Из родной старины - страница 12

стр.

Розовые облака загорались на утреннем небе.

В монастырских стенах мало-помалу просыпался народ. Служки и богомольцы, протирая сонные глаза, бежали к передним воротам, где уже собралась огромная толпа, гулко переговаривавшаяся; слышались громкие крики:

— Отворяй ворота! Чего от приятелей прятаться…

— Эх, братцы, скучно в обители сидеть!..

— Идем к казакам, — то-то у них раздолье…

Стража, охранявшая ворота, начала отгонять бердышами и саблями напиравшую ватагу; завязалась ссора и драка, в толпе засверкало обнаженное оружие…

В это время у задней стены монастыря тоже толпилась кучка людей.

Торопливо и безмолвно, одетые в черные рясы, согнувшись под тяжелой ношей, монахи один за другим выходили чрез маленькую потайную калитку из монастырских стен. Высокий клобук архимандрита Пахомия виднелся позади всех.

Бережно придерживая скрытый на груди драгоценный образ — святыню обительскую, — отец Пахомий вел тихую беседу с тучным казначеем.

— Шел бы ты с нами, отец Паисий, — говорил он, — не пощадят тебя разбойники.

— Нет, отец Пахомий, как решено, так и сделаю; куда мне идти?.. Только вас задержу, упаду на первой версте… А за обитель святую я с радостью пострадаю!

— Ну, как знаешь, Господь тебя благослови! — грустно сказал архимандрит.

Приняв благословение и облобызав руку отца Пахомия, казначей запер наглухо калитку и пошел к пустынным келиям.

Оставшиеся монахи — человек восемь — собрались на молитву в монастырской трапезной. Это были дряхлые, седовласые старцы, давно простившиеся с миром. Старый схимник лежал ниц перед образом.

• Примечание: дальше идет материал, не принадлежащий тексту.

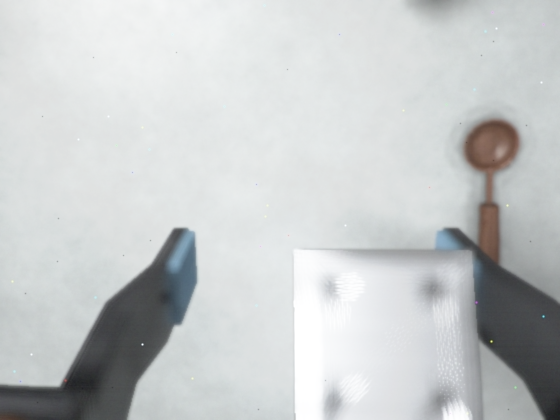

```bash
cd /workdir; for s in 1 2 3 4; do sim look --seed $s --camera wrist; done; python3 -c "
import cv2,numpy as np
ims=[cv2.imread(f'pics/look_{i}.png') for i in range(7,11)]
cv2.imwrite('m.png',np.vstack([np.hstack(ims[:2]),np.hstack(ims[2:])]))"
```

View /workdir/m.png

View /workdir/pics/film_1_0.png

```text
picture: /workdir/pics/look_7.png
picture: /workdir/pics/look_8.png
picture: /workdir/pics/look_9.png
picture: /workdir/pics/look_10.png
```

Тяжко и горестно вздыхая, тучный казначей присоединился к братии.

Между тем крики бушевавшей толпы перешли в оглушительный вопль.

Давно были выбиты ворота, и оборванные, буйные ватаги черни врывались потоками в мирную монастырскую обитель…

Атаман Нечай шел во главе всех, бок-о-бок с атаманом Черноусенко.

Нарядные и веселые, в шуме и гаме толпы атаманы лихо и радостно перекликались друг с другом.

— Вот похвалит нас батюшка Степан Тимофеевич, — кричал атаман Нечай.

— Да и поживимся вдоволь, — кричал Черноусенко… Только бы монахи казны не схоронили.

— Полно, брат, в такой обители и без казны поживы довольно!..

Затрещали двери монастырских кладовых. Начался разбойничий грабеж.

Там и здесь вспыхивали подожженные ветхие келии… Гулко гремели топоры о железные запоры.

Атаман Нечай добрался до трапезной. Взглянул разбойник на седовласых старцев, взглянул на свечи, ярко пылавшие перед образами, и остановился неподвижно буйный казак на пороге.

Старцы, погруженные в молитву, не обернулись к нему.

— Порешить, что ли, их? — шепнул ему Черноусенко.

— Оставь… Что за веселье стариковскую кровь лить…

И удалой атаман с шумом захлопнул дверь.

— Гайда, ребята, по кладовым! Обшаривай!..

И буйная толпа отхлынула от пустынных келий к ризницам и монастырским чуланам. Грабеж разгорался.


V

Возмездие

За полдня пути до Желтоводской обители ранним свежим утром шла грозная государева рать. Сотни четыре доброконных стрельцов ехали в боевом порядке; за ними выступал полк рейтаров, обученный по-иноземному; одноцветные, яркие кафтаны далеко виднелись на низменном берегу Волги. Пищали и мечи воинов отсвечивали ярким блеском.

Впереди всех неспешно ехал окольничий, князь Щербатов, дородный мужчина, лет под сорок. Князь хорошо выспался на привале, сытно поел перед походом и теперь весело балагурил с толстым дворецким.

— Вот, Тимофеич, зачем ты со мной увязался?.. Сидел бы в Москве, спал бы крепко, ел, бы сладко… А тут — ни свет, ни заря — в поход идешь; этак и с тела спадешь, пожалуй…

— Ничего, князинька, — говорил старый слуга, — потрудимся во славу Божию да государеву. А ежели тебя государь за выслугу пожалует, мне старику великая радость будет.

— Ладно, рассказывай, — смеялся князь, — небось, хотел бы на лежанке погреться да московских калачей поесть…

Царская рать приближалась к молодой березовой роще, откуда неслось щебетание ранних птиц. Громко фыркали кони, продираясь в густой траве и стряхивая тяжелые, светлые капли росы. Вот и роща; пахнуло лесной земляникой, цветами, и запахло грибами.